もちろん、硬い乗り心地を納得させるには、それだけの果実が必要だ。C63AMGの場合、それは言うまでもなく運動性能の良さということになる。そして、それは見事に達成されていると言っていい。

しかも、それは飛ばさなければわからないというものではない。車速感応式のAMGスポーツステアリングは、ベース車の14.5:1から13.5:1へとギア比を速めたおかげもあって、軽くはないはずのノーズを鋭くインへと抉り込ませる。V型8気筒エンジンの存在を意識させない、というほどではない。しかし妙に突っ張ることのない自然な手応えで外輪を沈み込ませ、タイヤのグリップをしっかり引き出した自然なターンインの姿勢に持ち込めたならば、まさにこっちのものだ。

しかし嬉しくさせるのはその鋭さよりも、むしろその時の豊かなフィードバックの方である。

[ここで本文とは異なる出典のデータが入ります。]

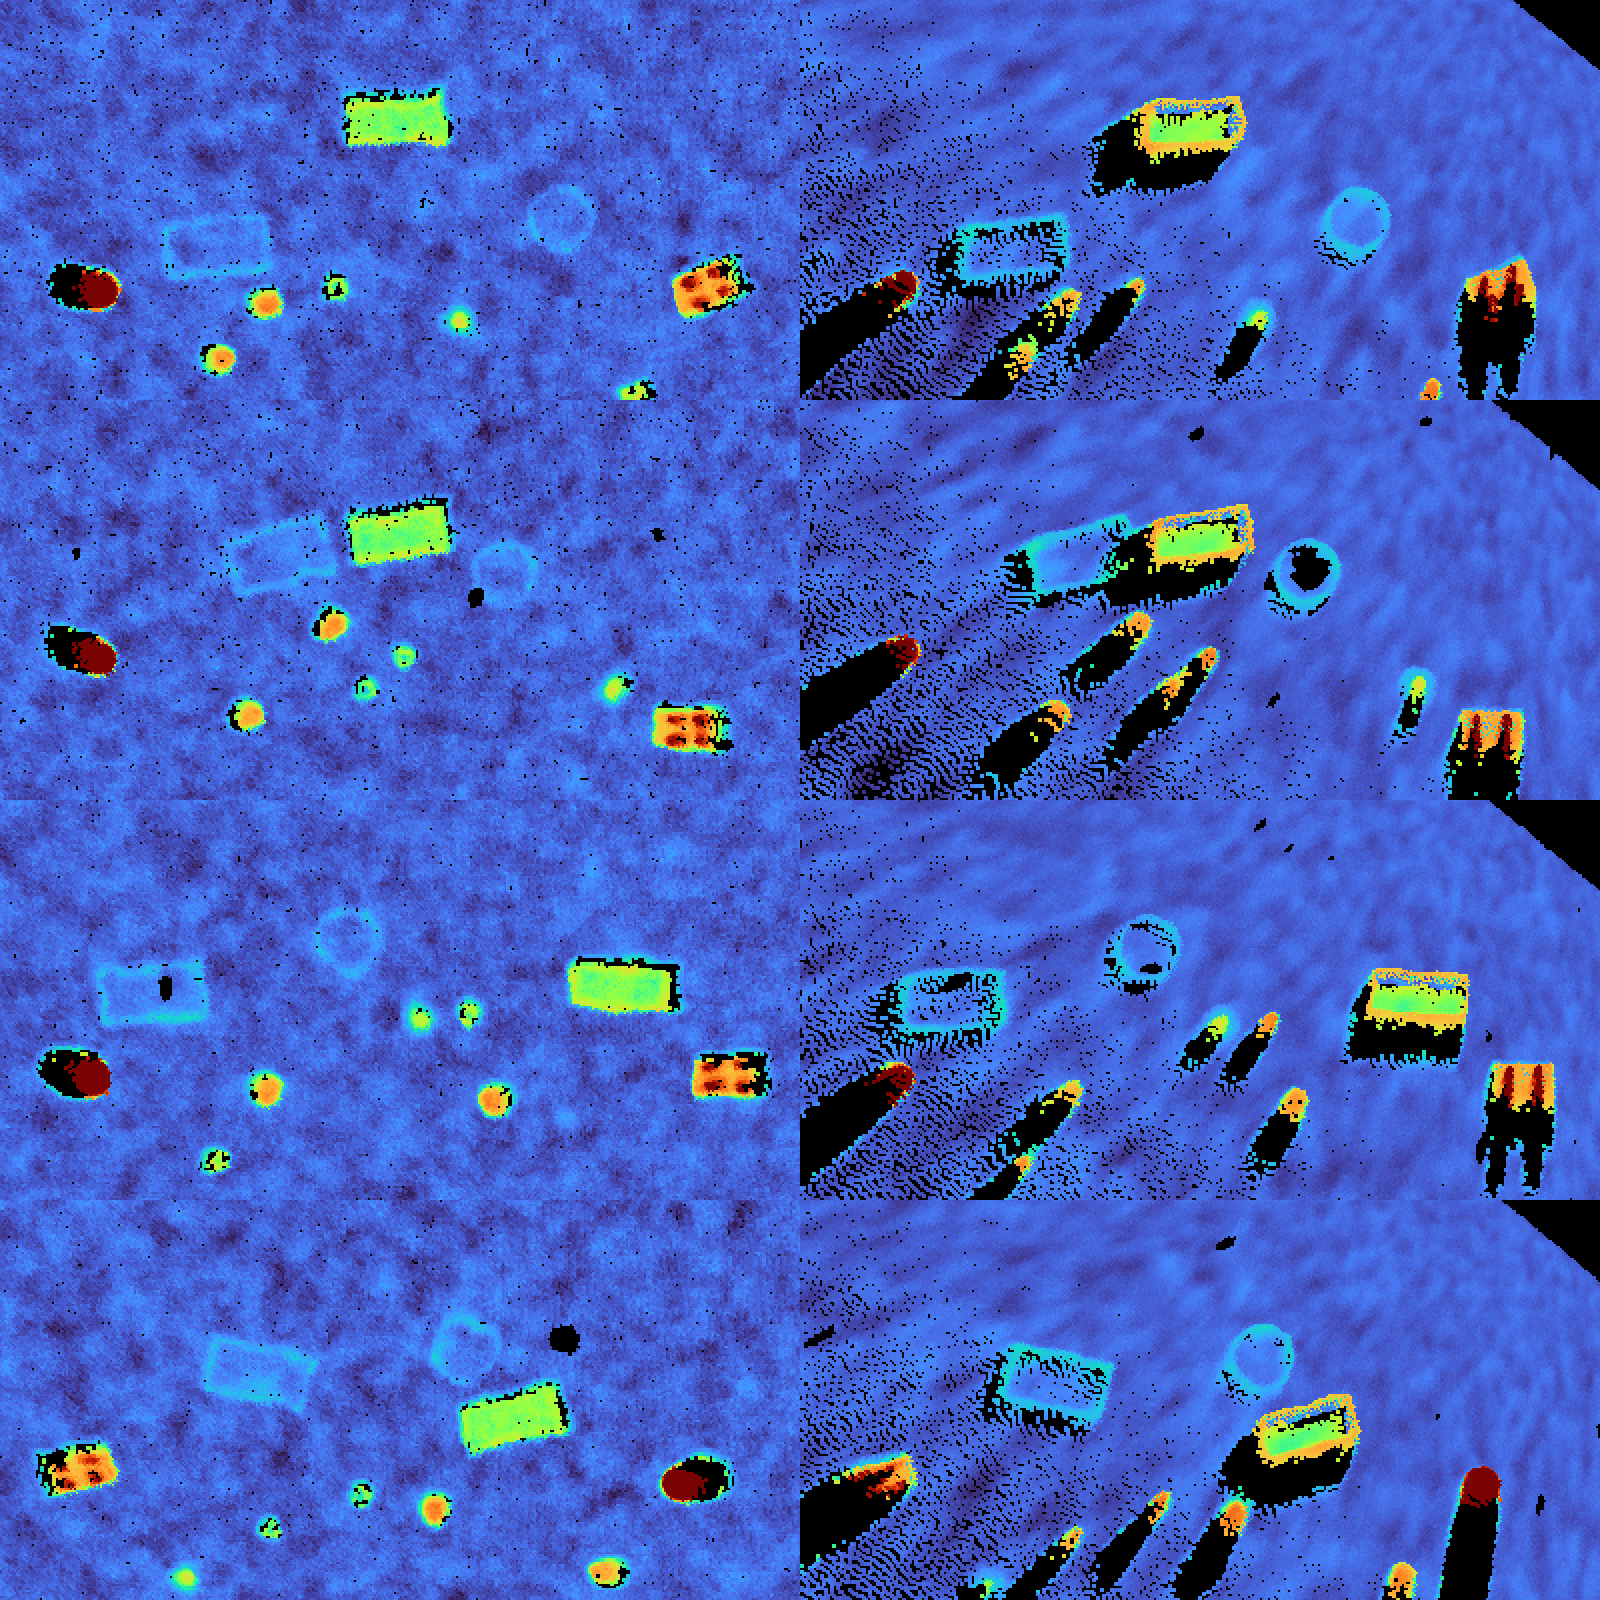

ベースのCクラスは軽い操舵感の一方で路面感覚が今ひとつ頼りないのだが、C63AMGはまるで掌にタイヤの状況が余さず伝わってくるような感覚を示す。ゆっくり走っていても気持ち良く、クルマとのこの上ない一体感に浸れるのは、まさにそのおかげ。これはM3にもRS4にも、IS Fにも圧倒的に勝る部分である。

もちろん、その真髄に触れたいと願うなら、ブレーキングをもう少し遅らせて、そしてもうワンテンポ早くアクセルを踏み込んでみればいい。オン/オフに加えてスポーツモードを用意した3モードESPは、スポーツに設定だ。

制動性能は文句なし。タッチも剛性感に富み自在にコントロールできる。ステアリングを切り込み、姿勢が多少不安定になっても、スポーツモードではある程度までその動きを許容してくれる。要はそれを利用してクルマを曲げることを楽しめるのである。

向きが変わったらアクセルオン。この時のトラクションも素晴らしい。そのソリッドな接地感は、多少乱暴に踏みつけてもその大出力を確実に路面に伝え、クルマを前に進めてくれる。今操っているのが457psのFRだということ、何度も忘れそうになってしまった。

画像: 3本スポークのAMGパフォーマンスステアリングホイールは直径365mm。フラットボトムデザインを採用し、パドルシフトも装備される。

3本スポークのAMGパフォーマンスステアリングホイールは直径365mm。フラットボトムデザインを採用し、パドルシフトも装備される。